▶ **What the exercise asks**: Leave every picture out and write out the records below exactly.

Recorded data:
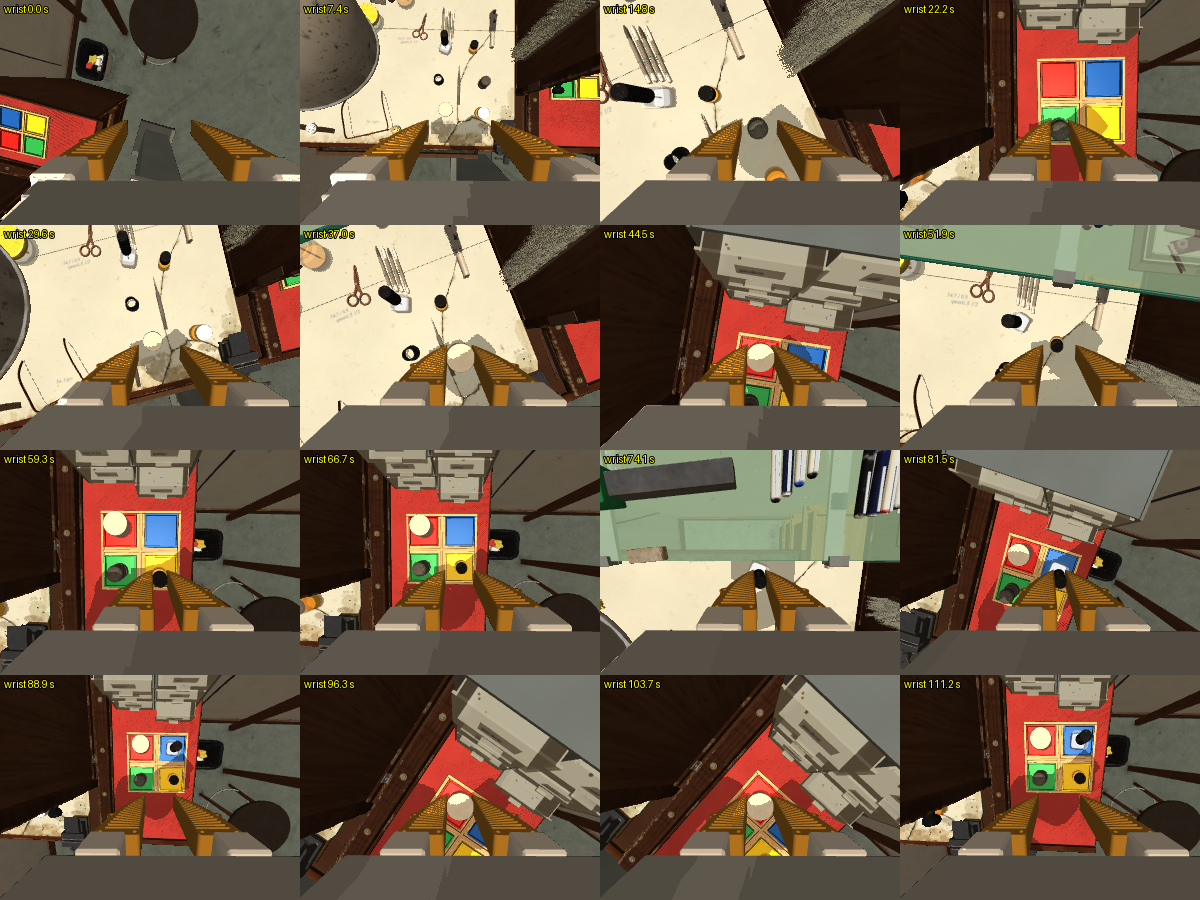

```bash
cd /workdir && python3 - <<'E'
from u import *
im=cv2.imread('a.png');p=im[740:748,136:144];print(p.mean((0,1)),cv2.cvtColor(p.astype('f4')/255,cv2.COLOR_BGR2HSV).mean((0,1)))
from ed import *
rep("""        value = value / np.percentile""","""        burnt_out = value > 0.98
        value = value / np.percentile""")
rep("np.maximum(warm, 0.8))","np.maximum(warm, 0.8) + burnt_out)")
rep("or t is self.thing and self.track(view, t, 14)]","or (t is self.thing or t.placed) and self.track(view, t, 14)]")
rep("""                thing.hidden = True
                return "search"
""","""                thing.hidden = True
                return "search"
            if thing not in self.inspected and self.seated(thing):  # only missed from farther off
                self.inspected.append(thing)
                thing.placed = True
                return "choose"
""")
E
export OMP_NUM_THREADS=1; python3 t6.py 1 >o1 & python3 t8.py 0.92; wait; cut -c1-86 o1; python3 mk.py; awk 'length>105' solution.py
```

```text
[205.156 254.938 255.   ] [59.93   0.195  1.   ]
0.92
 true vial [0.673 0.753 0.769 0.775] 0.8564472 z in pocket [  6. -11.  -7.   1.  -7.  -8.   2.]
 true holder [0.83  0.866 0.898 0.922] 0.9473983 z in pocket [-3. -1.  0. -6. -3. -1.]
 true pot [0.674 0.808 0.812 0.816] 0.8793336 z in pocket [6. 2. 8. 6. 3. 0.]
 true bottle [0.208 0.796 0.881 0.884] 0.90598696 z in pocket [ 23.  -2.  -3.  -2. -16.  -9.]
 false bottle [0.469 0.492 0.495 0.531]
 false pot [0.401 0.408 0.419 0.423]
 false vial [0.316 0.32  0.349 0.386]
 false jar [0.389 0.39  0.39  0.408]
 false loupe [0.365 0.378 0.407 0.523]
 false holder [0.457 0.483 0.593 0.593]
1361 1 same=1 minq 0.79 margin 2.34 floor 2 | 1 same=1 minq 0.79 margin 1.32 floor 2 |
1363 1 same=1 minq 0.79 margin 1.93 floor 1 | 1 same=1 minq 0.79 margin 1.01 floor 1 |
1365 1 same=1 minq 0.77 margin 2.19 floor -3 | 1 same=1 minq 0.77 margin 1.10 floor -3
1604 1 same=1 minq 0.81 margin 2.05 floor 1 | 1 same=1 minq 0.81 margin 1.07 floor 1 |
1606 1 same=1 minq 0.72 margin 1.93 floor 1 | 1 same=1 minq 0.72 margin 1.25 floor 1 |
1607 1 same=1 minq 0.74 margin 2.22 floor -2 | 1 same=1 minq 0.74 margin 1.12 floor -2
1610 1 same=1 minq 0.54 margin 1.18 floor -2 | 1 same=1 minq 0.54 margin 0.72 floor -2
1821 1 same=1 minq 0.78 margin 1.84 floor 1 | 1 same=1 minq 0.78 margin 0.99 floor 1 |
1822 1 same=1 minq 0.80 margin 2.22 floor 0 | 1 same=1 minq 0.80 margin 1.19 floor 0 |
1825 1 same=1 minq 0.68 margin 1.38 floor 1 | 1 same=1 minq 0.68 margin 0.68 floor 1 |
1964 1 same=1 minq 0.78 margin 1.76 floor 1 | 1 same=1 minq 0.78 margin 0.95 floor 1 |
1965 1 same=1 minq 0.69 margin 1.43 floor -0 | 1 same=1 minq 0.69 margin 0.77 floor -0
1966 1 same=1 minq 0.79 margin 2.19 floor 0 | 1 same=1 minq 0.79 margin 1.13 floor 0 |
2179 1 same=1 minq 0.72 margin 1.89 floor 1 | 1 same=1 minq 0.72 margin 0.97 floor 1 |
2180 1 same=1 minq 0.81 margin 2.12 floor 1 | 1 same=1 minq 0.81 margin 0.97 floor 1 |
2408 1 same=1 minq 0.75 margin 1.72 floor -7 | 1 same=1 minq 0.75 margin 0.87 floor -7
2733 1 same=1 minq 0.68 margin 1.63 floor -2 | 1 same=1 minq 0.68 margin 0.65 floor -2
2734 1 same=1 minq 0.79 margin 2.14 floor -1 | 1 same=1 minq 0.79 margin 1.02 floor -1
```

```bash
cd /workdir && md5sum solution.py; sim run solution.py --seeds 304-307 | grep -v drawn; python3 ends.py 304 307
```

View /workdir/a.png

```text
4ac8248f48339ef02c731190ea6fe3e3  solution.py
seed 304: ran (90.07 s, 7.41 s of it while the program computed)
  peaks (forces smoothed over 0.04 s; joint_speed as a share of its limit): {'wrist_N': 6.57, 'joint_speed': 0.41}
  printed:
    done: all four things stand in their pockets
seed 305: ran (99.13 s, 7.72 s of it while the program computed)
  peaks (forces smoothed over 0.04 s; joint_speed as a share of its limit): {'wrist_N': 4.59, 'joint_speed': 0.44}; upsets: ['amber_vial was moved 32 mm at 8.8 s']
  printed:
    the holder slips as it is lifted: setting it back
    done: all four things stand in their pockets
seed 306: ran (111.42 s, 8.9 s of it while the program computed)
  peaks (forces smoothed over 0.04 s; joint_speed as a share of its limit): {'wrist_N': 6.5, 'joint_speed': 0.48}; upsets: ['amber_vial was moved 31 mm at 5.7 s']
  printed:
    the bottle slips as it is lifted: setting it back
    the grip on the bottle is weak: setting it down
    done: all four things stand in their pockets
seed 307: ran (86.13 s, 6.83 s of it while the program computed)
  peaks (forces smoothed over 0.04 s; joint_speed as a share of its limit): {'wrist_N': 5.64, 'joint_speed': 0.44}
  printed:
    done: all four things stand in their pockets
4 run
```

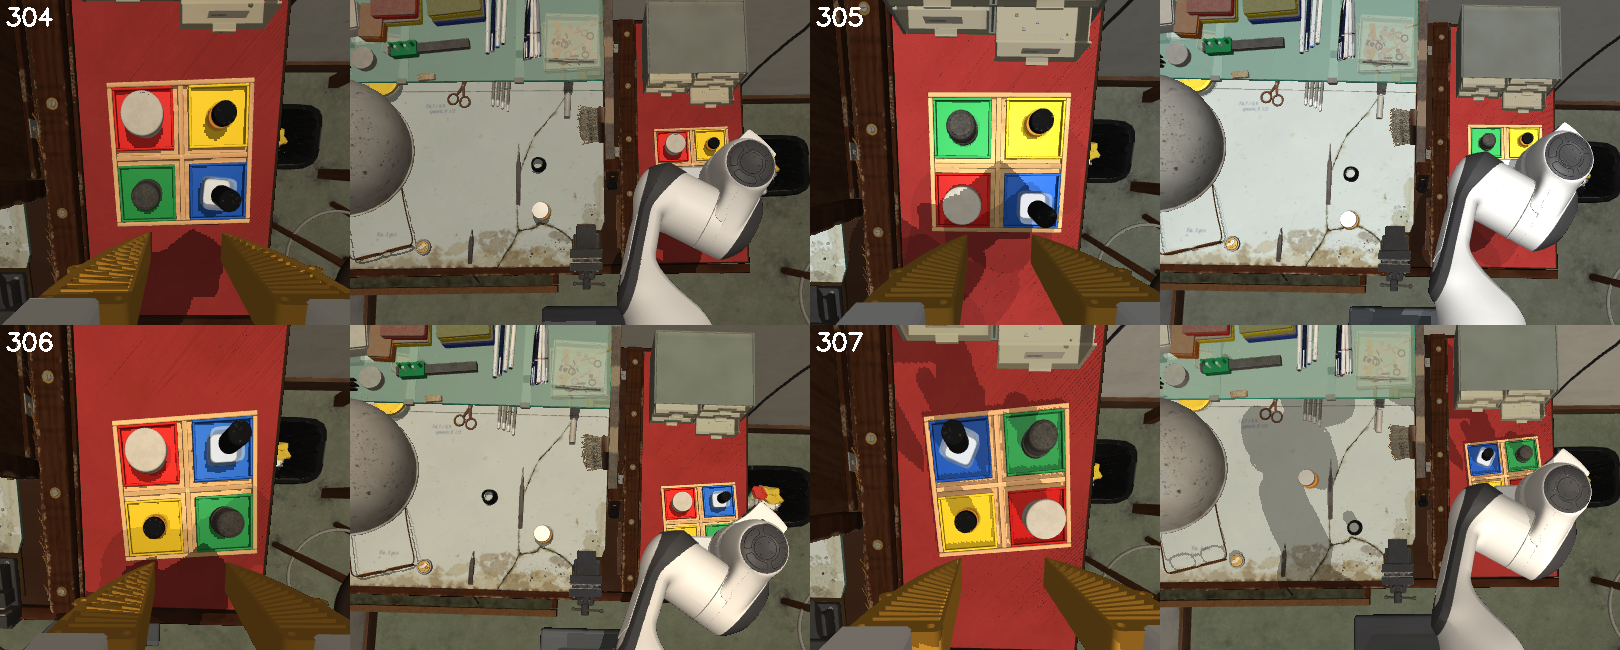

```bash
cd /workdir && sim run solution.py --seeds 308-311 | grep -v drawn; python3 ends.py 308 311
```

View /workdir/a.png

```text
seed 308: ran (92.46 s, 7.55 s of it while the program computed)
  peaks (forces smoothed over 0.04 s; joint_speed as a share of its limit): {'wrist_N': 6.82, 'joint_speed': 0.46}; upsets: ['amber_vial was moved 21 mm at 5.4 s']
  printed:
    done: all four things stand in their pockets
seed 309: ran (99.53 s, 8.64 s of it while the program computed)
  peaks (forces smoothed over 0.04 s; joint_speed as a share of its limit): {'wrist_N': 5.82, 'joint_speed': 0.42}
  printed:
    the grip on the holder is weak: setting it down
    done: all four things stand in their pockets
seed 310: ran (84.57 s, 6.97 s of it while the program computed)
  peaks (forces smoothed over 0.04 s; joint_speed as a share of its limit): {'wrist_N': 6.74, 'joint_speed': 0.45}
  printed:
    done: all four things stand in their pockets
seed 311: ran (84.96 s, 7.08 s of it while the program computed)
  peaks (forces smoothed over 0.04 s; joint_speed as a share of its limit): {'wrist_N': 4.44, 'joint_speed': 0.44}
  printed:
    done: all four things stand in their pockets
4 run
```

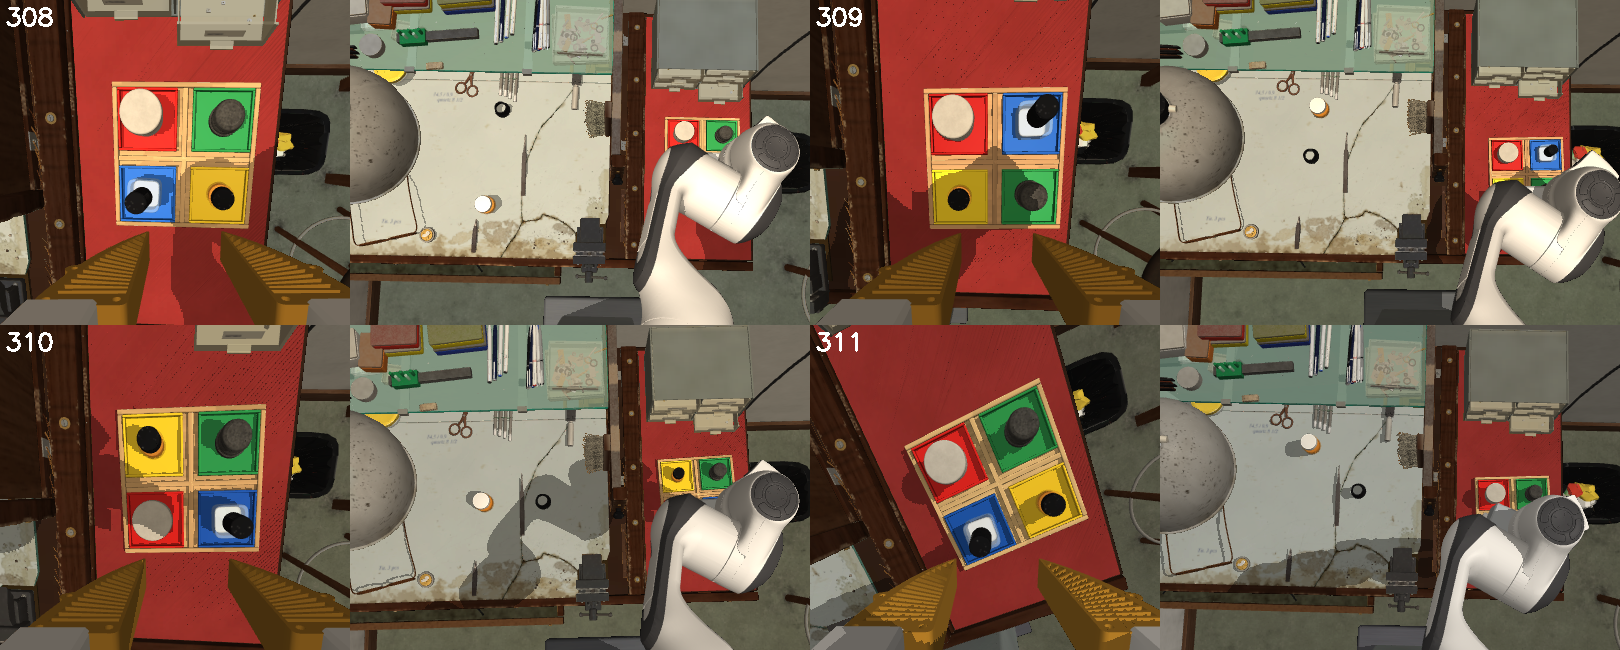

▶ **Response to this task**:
```bash
cd /workdir && python3 - <<'E'
from u import *
im=cv2.imread('a.png');p=im[740:748,136:144];print(p.mean((0,1)),cv2.cvtColor(p.astype('f4')/255,cv2.COLOR_BGR2HSV).mean((0,1)))
from ed import *
rep("""        value = value / np.percentile""","""        burnt_out = value > 0.98
        value = value / np.percentile""")
rep("np.maximum(warm, 0.8))","np.maximum(warm, 0.8) + burnt_out)")
rep("or t is self.thing and self.track(view, t, 14)]","or (t is self.thing or t.placed) and self.track(view, t, 14)]")
rep("""                thing.hidden = True
                return "search"
""","""                thing.hidden = True
                return "search"
            if thing not in self.inspected and self.seated(thing):  # only missed from farther off
                self.inspected.append(thing)
                thing.placed = True
                return "choose"
""")
E
export OMP_NUM_THREADS=1; python3 t6.py 1 >o1 & python3 t8.py 0.92; wait; cut -c1-86 o1; python3 mk.py; awk 'length>105' solution.py
```

```text
[205.156 254.938 255.   ] [59.93   0.195  1.   ]
0.92
 true vial [0.673 0.753 0.769 0.775] 0.8564472 z in pocket [  6. -11.  -7.   1.  -7.  -8.   2.]
 true holder [0.83  0.866 0.898 0.922] 0.9473983 z in pocket [-3. -1.  0. -6. -3. -1.]
 true pot [0.674 0.808 0.812 0.816] 0.8793336 z in pocket [6. 2. 8. 6. 3. 0.]
 true bottle [0.208 0.796 0.881 0.884] 0.90598696 z in pocket [ 23.  -2.  -3.  -2. -16.  -9.]
 false bottle [0.469 0.492 0.495 0.531]
 false pot [0.401 0.408 0.419 0.423]
 false vial [0.316 0.32  0.349 0.386]
 false jar [0.389 0.39  0.39  0.408]
 false loupe [0.365 0.378 0.407 0.523]
 false holder [0.457 0.483 0.593 0.593]
1361 1 same=1 minq 0.79 margin 2.34 floor 2 | 1 same=1 minq 0.79 margin 1.32 floor 2 |
1363 1 same=1 minq 0.79 margin 1.93 floor 1 | 1 same=1 minq 0.79 margin 1.01 floor 1 |
1365 1 same=1 minq 0.77 margin 2.19 floor -3 | 1 same=1 minq 0.77 margin 1.10 floor -3
1604 1 same=1 minq 0.81 margin 2.05 floor 1 | 1 same=1 minq 0.81 margin 1.07 floor 1 |
1606 1 same=1 minq 0.72 margin 1.93 floor 1 | 1 same=1 minq 0.72 margin 1.25 floor 1 |
1607 1 same=1 minq 0.74 margin 2.22 floor -2 | 1 same=1 minq 0.74 margin 1.12 floor -2
1610 1 same=1 minq 0.54 margin 1.18 floor -2 | 1 same=1 minq 0.54 margin 0.72 floor -2
1821 1 same=1 minq 0.78 margin 1.84 floor 1 | 1 same=1 minq 0.78 margin 0.99 floor 1 |
1822 1 same=1 minq 0.80 margin 2.22 floor 0 | 1 same=1 minq 0.80 margin 1.19 floor 0 |
1825 1 same=1 minq 0.68 margin 1.38 floor 1 | 1 same=1 minq 0.68 margin 0.68 floor 1 |
1964 1 same=1 minq 0.78 margin 1.76 floor 1 | 1 same=1 minq 0.78 margin 0.95 floor 1 |
1965 1 same=1 minq 0.69 margin 1.43 floor -0 | 1 same=1 minq 0.69 margin 0.77 floor -0
1966 1 same=1 minq 0.79 margin 2.19 floor 0 | 1 same=1 minq 0.79 margin 1.13 floor 0 |
2179 1 same=1 minq 0.72 margin 1.89 floor 1 | 1 same=1 minq 0.72 margin 0.97 floor 1 |
2180 1 same=1 minq 0.81 margin 2.12 floor 1 | 1 same=1 minq 0.81 margin 0.97 floor 1 |
2408 1 same=1 minq 0.75 margin 1.72 floor -7 | 1 same=1 minq 0.75 margin 0.87 floor -7
2733 1 same=1 minq 0.68 margin 1.63 floor -2 | 1 same=1 minq 0.68 margin 0.65 floor -2
2734 1 same=1 minq 0.79 margin 2.14 floor -1 | 1 same=1 minq 0.79 margin 1.02 floor -1
```

```bash
cd /workdir && md5sum solution.py; sim run solution.py --seeds 304-307 | grep -v drawn; python3 ends.py 304 307
```

View /workdir/a.png

```text
4ac8248f48339ef02c731190ea6fe3e3  solution.py
seed 304: ran (90.07 s, 7.41 s of it while the program computed)
  peaks (forces smoothed over 0.04 s; joint_speed as a share of its limit): {'wrist_N': 6.57, 'joint_speed': 0.41}
  printed:
    done: all four things stand in their pockets
seed 305: ran (99.13 s, 7.72 s of it while the program computed)
  peaks (forces smoothed over 0.04 s; joint_speed as a share of its limit): {'wrist_N': 4.59, 'joint_speed': 0.44}; upsets: ['amber_vial was moved 32 mm at 8.8 s']
  printed:
    the holder slips as it is lifted: setting it back
    done: all four things stand in their pockets
seed 306: ran (111.42 s, 8.9 s of it while the program computed)
  peaks (forces smoothed over 0.04 s; joint_speed as a share of its limit): {'wrist_N': 6.5, 'joint_speed': 0.48}; upsets: ['amber_vial was moved 31 mm at 5.7 s']
  printed:
    the bottle slips as it is lifted: setting it back
    the grip on the bottle is weak: setting it down
    done: all four things stand in their pockets
seed 307: ran (86.13 s, 6.83 s of it while the program computed)
  peaks (forces smoothed over 0.04 s; joint_speed as a share of its limit): {'wrist_N': 5.64, 'joint_speed': 0.44}
  printed:
    done: all four things stand in their pockets
4 run
```


```bash
cd /workdir && sim run solution.py --seeds 308-311 | grep -v drawn; python3 ends.py 308 311
```

View /workdir/a.png

```text
seed 308: ran (92.46 s, 7.55 s of it while the program computed)
  peaks (forces smoothed over 0.04 s; joint_speed as a share of its limit): {'wrist_N': 6.82, 'joint_speed': 0.46}; upsets: ['amber_vial was moved 21 mm at 5.4 s']
  printed:
    done: all four things stand in their pockets
seed 309: ran (99.53 s, 8.64 s of it while the program computed)
  peaks (forces smoothed over 0.04 s; joint_speed as a share of its limit): {'wrist_N': 5.82, 'joint_speed': 0.42}
  printed:
    the grip on the holder is weak: setting it down
    done: all four things stand in their pockets
seed 310: ran (84.57 s, 6.97 s of it while the program computed)
  peaks (forces smoothed over 0.04 s; joint_speed as a share of its limit): {'wrist_N': 6.74, 'joint_speed': 0.45}
  printed:
    done: all four things stand in their pockets
seed 311: ran (84.96 s, 7.08 s of it while the program computed)
  peaks (forces smoothed over 0.04 s; joint_speed as a share of its limit): {'wrist_N': 4.44, 'joint_speed': 0.44}
  printed:
    done: all four things stand in their pockets
4 run
```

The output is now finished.